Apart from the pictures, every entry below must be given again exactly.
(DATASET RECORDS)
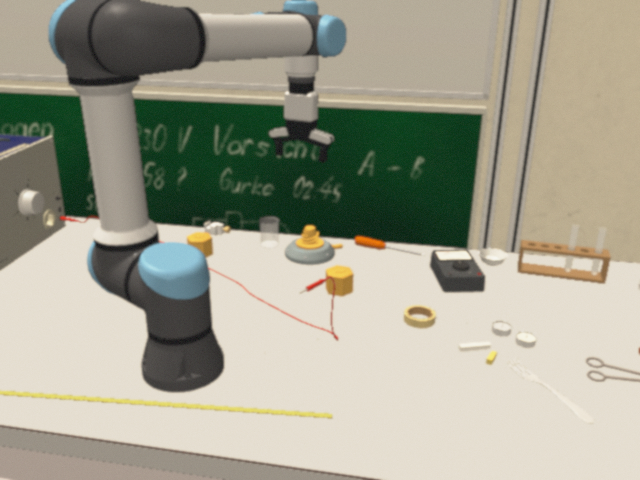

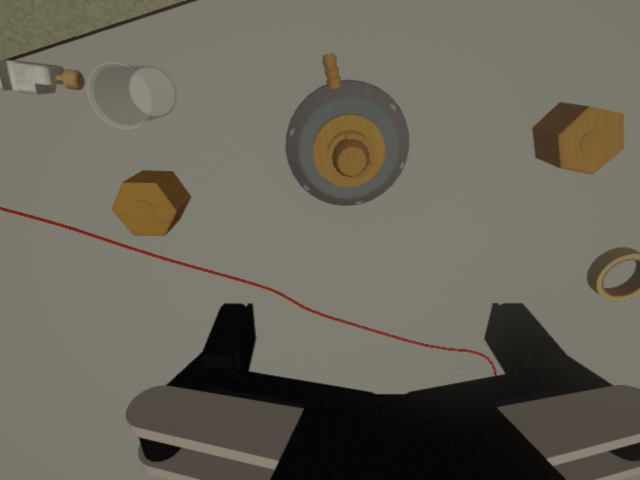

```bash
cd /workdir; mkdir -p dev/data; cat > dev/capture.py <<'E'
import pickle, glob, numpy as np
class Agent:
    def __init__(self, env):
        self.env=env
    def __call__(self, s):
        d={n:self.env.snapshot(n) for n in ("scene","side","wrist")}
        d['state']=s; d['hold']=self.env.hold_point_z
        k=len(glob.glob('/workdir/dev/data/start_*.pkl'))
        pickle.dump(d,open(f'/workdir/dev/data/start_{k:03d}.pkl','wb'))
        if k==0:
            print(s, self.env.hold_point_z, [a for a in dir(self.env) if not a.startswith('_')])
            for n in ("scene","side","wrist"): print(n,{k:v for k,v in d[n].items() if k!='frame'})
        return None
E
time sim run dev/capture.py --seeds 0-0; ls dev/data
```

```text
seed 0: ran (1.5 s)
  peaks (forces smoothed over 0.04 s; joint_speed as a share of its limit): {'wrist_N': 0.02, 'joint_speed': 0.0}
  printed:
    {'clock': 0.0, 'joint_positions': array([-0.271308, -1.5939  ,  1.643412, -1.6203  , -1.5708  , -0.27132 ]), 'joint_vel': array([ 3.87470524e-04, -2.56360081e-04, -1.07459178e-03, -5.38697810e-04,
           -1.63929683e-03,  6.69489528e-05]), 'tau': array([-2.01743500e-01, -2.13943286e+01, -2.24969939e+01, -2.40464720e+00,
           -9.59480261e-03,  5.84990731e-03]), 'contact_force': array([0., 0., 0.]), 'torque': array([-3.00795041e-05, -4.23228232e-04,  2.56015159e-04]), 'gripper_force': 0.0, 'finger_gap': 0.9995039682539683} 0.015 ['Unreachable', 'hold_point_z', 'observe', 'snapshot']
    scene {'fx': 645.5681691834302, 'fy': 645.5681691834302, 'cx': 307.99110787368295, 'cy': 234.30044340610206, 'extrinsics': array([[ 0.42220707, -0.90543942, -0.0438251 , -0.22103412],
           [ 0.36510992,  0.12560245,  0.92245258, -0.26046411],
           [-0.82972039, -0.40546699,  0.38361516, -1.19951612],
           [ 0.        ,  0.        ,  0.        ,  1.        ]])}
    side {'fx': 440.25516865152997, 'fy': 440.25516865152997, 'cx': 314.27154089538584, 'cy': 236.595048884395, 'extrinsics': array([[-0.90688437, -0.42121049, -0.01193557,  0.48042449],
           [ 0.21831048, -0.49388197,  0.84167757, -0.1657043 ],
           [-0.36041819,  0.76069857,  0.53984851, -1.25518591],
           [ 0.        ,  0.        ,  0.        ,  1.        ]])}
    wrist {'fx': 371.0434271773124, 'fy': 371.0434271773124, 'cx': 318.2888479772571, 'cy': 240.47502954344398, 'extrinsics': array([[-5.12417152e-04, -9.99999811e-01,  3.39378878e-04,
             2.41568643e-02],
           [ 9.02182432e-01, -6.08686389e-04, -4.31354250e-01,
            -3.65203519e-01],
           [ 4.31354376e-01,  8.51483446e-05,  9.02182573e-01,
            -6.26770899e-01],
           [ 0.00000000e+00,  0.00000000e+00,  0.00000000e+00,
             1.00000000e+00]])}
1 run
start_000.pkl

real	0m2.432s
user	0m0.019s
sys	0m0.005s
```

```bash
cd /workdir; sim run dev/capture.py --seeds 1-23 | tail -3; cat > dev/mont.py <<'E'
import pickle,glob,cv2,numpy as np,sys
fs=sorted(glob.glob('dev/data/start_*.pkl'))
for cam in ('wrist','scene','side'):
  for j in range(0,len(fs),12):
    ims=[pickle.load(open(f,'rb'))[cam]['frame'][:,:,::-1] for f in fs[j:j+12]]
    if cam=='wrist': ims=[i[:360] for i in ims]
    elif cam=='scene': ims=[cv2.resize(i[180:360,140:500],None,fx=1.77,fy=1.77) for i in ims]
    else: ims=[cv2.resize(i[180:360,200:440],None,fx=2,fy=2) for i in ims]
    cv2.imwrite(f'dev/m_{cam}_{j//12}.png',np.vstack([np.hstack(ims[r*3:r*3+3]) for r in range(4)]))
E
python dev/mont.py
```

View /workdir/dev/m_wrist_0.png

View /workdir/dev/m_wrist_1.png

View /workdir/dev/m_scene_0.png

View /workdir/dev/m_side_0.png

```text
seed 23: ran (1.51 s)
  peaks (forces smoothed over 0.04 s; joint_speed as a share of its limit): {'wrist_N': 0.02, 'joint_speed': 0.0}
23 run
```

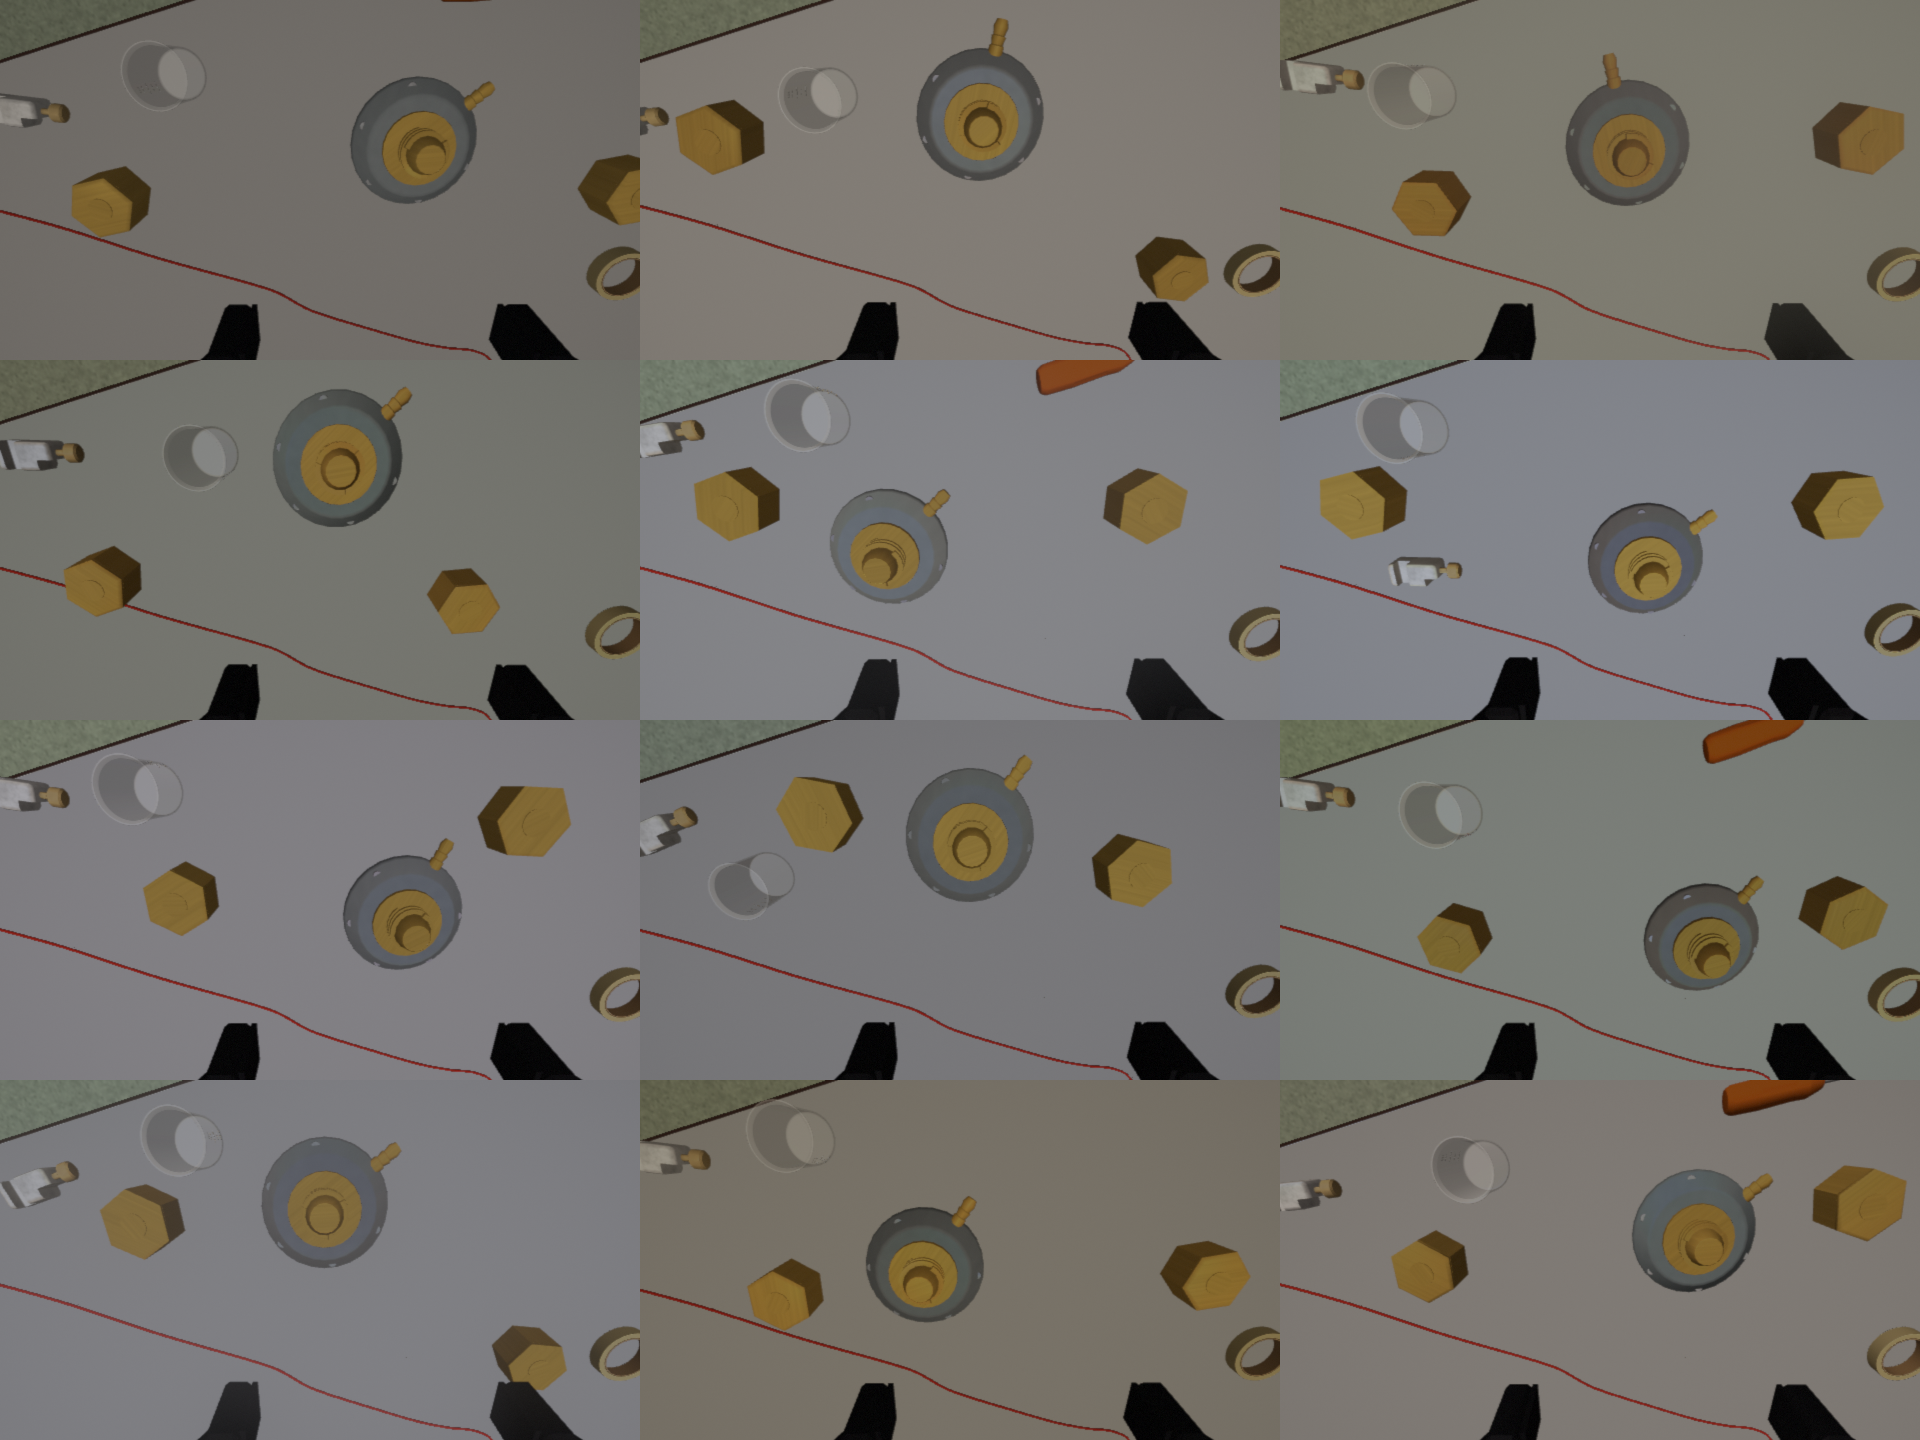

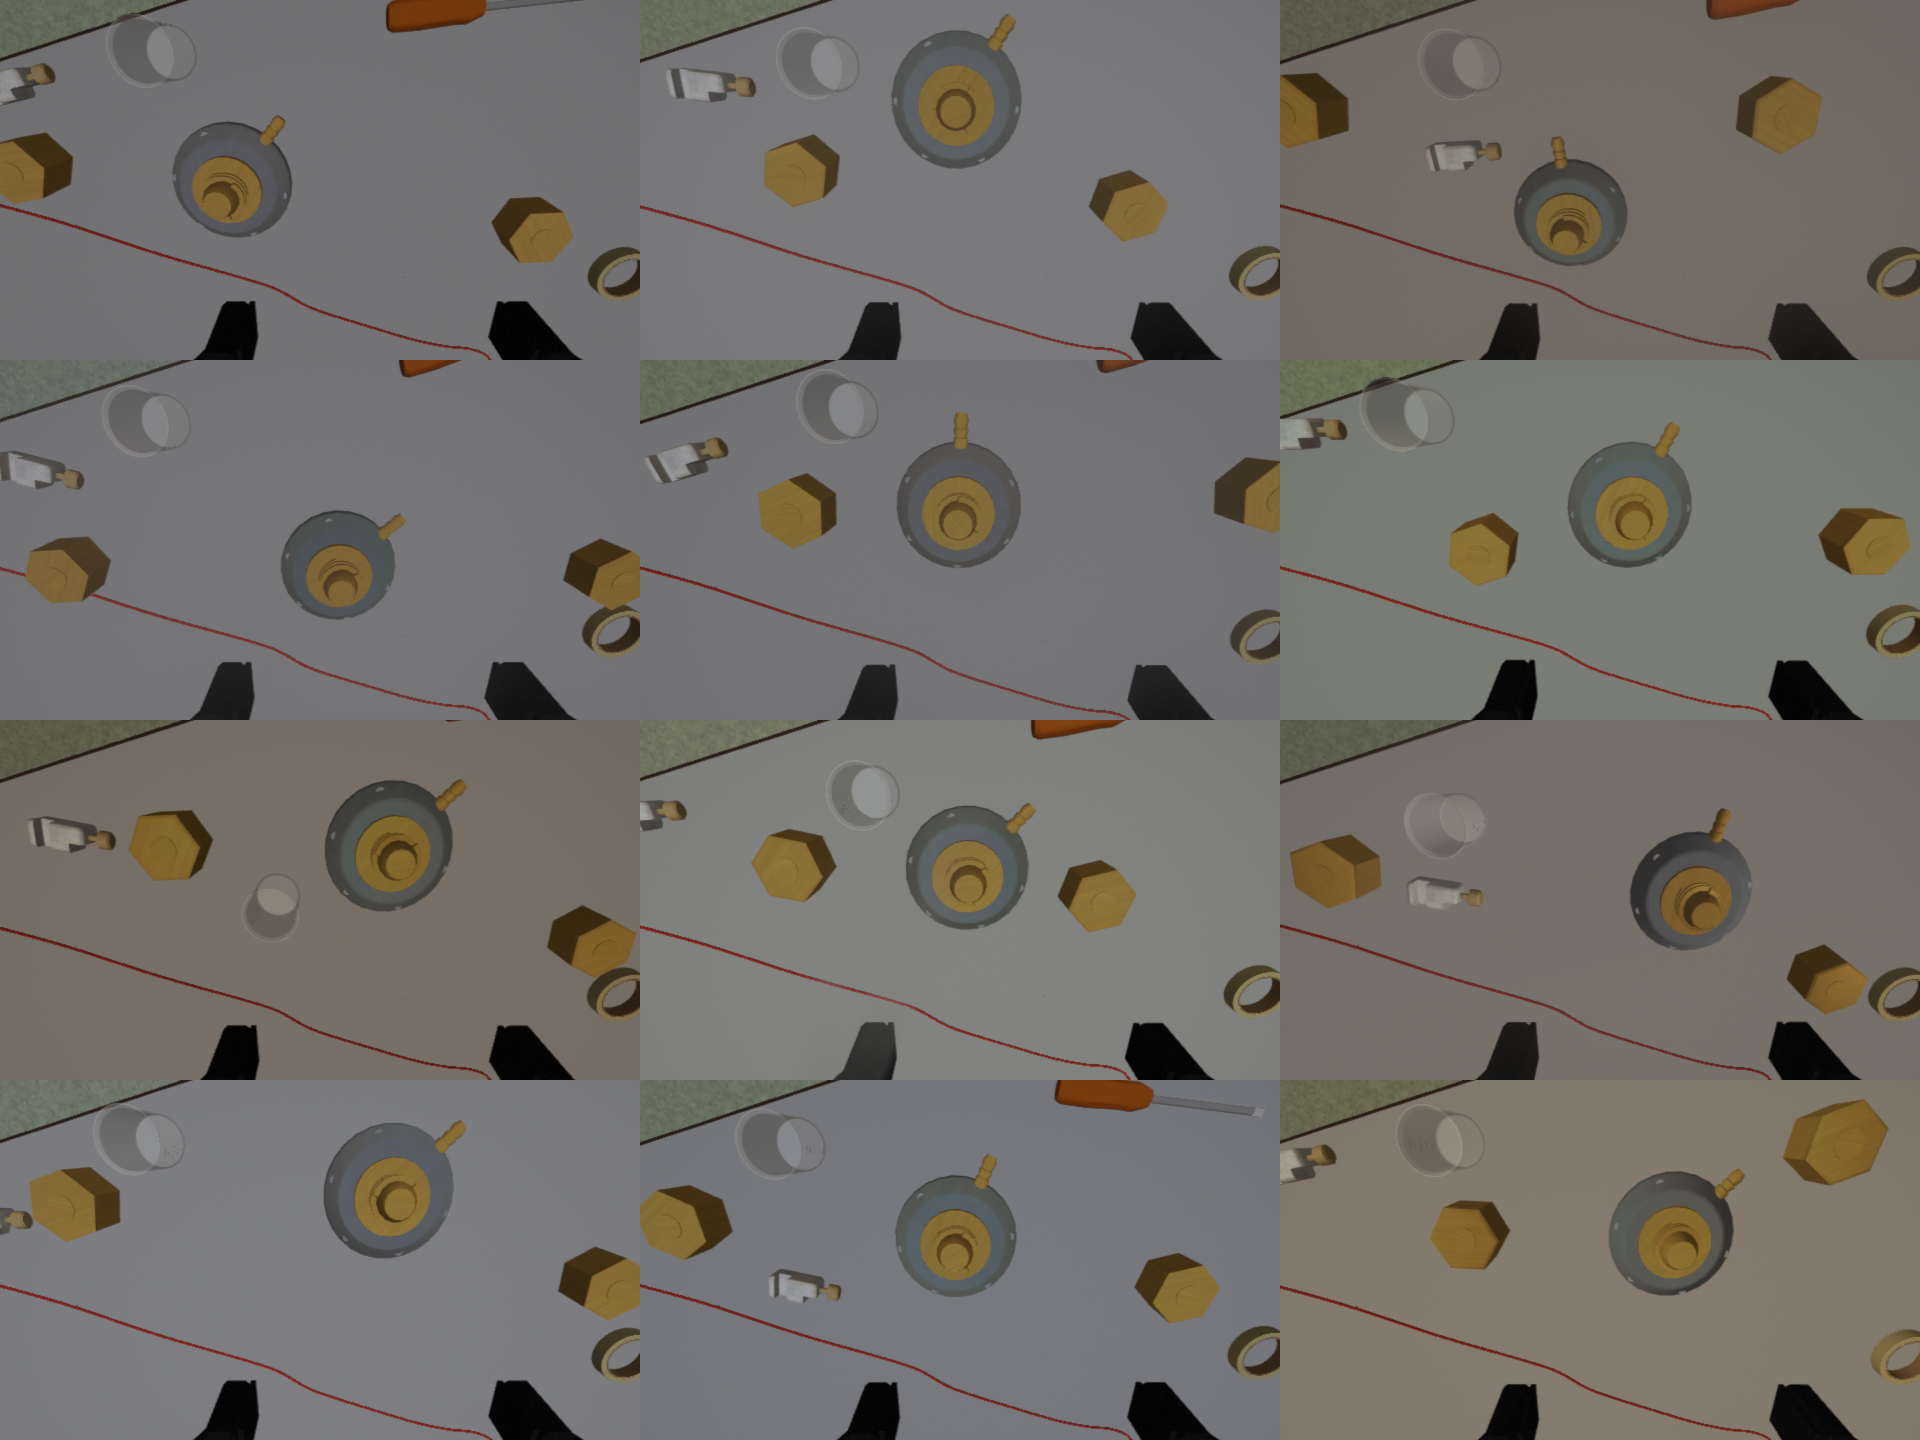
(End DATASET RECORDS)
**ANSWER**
```bash
cd /workdir; mkdir -p dev/data; cat > dev/capture.py <<'E'
import pickle, glob, numpy as np
class Agent:
    def __init__(self, env):
        self.env=env
    def __call__(self, s):
        d={n:self.env.snapshot(n) for n in ("scene","side","wrist")}
        d['state']=s; d['hold']=self.env.hold_point_z
        k=len(glob.glob('/workdir/dev/data/start_*.pkl'))
        pickle.dump(d,open(f'/workdir/dev/data/start_{k:03d}.pkl','wb'))
        if k==0:
            print(s, self.env.hold_point_z, [a for a in dir(self.env) if not a.startswith('_')])
            for n in ("scene","side","wrist"): print(n,{k:v for k,v in d[n].items() if k!='frame'})
        return None
E
time sim run dev/capture.py --seeds 0-0; ls dev/data
```

```text
seed 0: ran (1.5 s)
  peaks (forces smoothed over 0.04 s; joint_speed as a share of its limit): {'wrist_N': 0.02, 'joint_speed': 0.0}
  printed:
    {'clock': 0.0, 'joint_positions': array([-0.271308, -1.5939  ,  1.643412, -1.6203  , -1.5708  , -0.27132 ]), 'joint_vel': array([ 3.87470524e-04, -2.56360081e-04, -1.07459178e-03, -5.38697810e-04,
           -1.63929683e-03,  6.69489528e-05]), 'tau': array([-2.01743500e-01, -2.13943286e+01, -2.24969939e+01, -2.40464720e+00,
           -9.59480261e-03,  5.84990731e-03]), 'contact_force': array([0., 0., 0.]), 'torque': array([-3.00795041e-05, -4.23228232e-04,  2.56015159e-04]), 'gripper_force': 0.0, 'finger_gap': 0.9995039682539683} 0.015 ['Unreachable', 'hold_point_z', 'observe', 'snapshot']
    scene {'fx': 645.5681691834302, 'fy': 645.5681691834302, 'cx': 307.99110787368295, 'cy': 234.30044340610206, 'extrinsics': array([[ 0.42220707, -0.90543942, -0.0438251 , -0.22103412],
           [ 0.36510992,  0.12560245,  0.92245258, -0.26046411],
           [-0.82972039, -0.40546699,  0.38361516, -1.19951612],
           [ 0.        ,  0.        ,  0.        ,  1.        ]])}
    side {'fx': 440.25516865152997, 'fy': 440.25516865152997, 'cx': 314.27154089538584, 'cy': 236.595048884395, 'extrinsics': array([[-0.90688437, -0.42121049, -0.01193557,  0.48042449],
           [ 0.21831048, -0.49388197,  0.84167757, -0.1657043 ],
           [-0.36041819,  0.76069857,  0.53984851, -1.25518591],
           [ 0.        ,  0.        ,  0.        ,  1.        ]])}
    wrist {'fx': 371.0434271773124, 'fy': 371.0434271773124, 'cx': 318.2888479772571, 'cy': 240.47502954344398, 'extrinsics': array([[-5.12417152e-04, -9.99999811e-01,  3.39378878e-04,
             2.41568643e-02],
           [ 9.02182432e-01, -6.08686389e-04, -4.31354250e-01,
            -3.65203519e-01],
           [ 4.31354376e-01,  8.51483446e-05,  9.02182573e-01,
            -6.26770899e-01],
           [ 0.00000000e+00,  0.00000000e+00,  0.00000000e+00,
             1.00000000e+00]])}
1 run
start_000.pkl

real	0m2.432s
user	0m0.019s
sys	0m0.005s
```

```bash
cd /workdir; sim run dev/capture.py --seeds 1-23 | tail -3; cat > dev/mont.py <<'E'
import pickle,glob,cv2,numpy as np,sys
fs=sorted(glob.glob('dev/data/start_*.pkl'))
for cam in ('wrist','scene','side'):
  for j in range(0,len(fs),12):
    ims=[pickle.load(open(f,'rb'))[cam]['frame'][:,:,::-1] for f in fs[j:j+12]]
    if cam=='wrist': ims=[i[:360] for i in ims]
    elif cam=='scene': ims=[cv2.resize(i[180:360,140:500],None,fx=1.77,fy=1.77) for i in ims]
    else: ims=[cv2.resize(i[180:360,200:440],None,fx=2,fy=2) for i in ims]
    cv2.imwrite(f'dev/m_{cam}_{j//12}.png',np.vstack([np.hstack(ims[r*3:r*3+3]) for r in range(4)]))
E
python dev/mont.py
```

View /workdir/dev/m_wrist_0.png

View /workdir/dev/m_wrist_1.png

View /workdir/dev/m_scene_0.png

View /workdir/dev/m_side_0.png

```text
seed 23: ran (1.51 s)
  peaks (forces smoothed over 0.04 s; joint_speed as a share of its limit): {'wrist_N': 0.02, 'joint_speed': 0.0}
23 run
```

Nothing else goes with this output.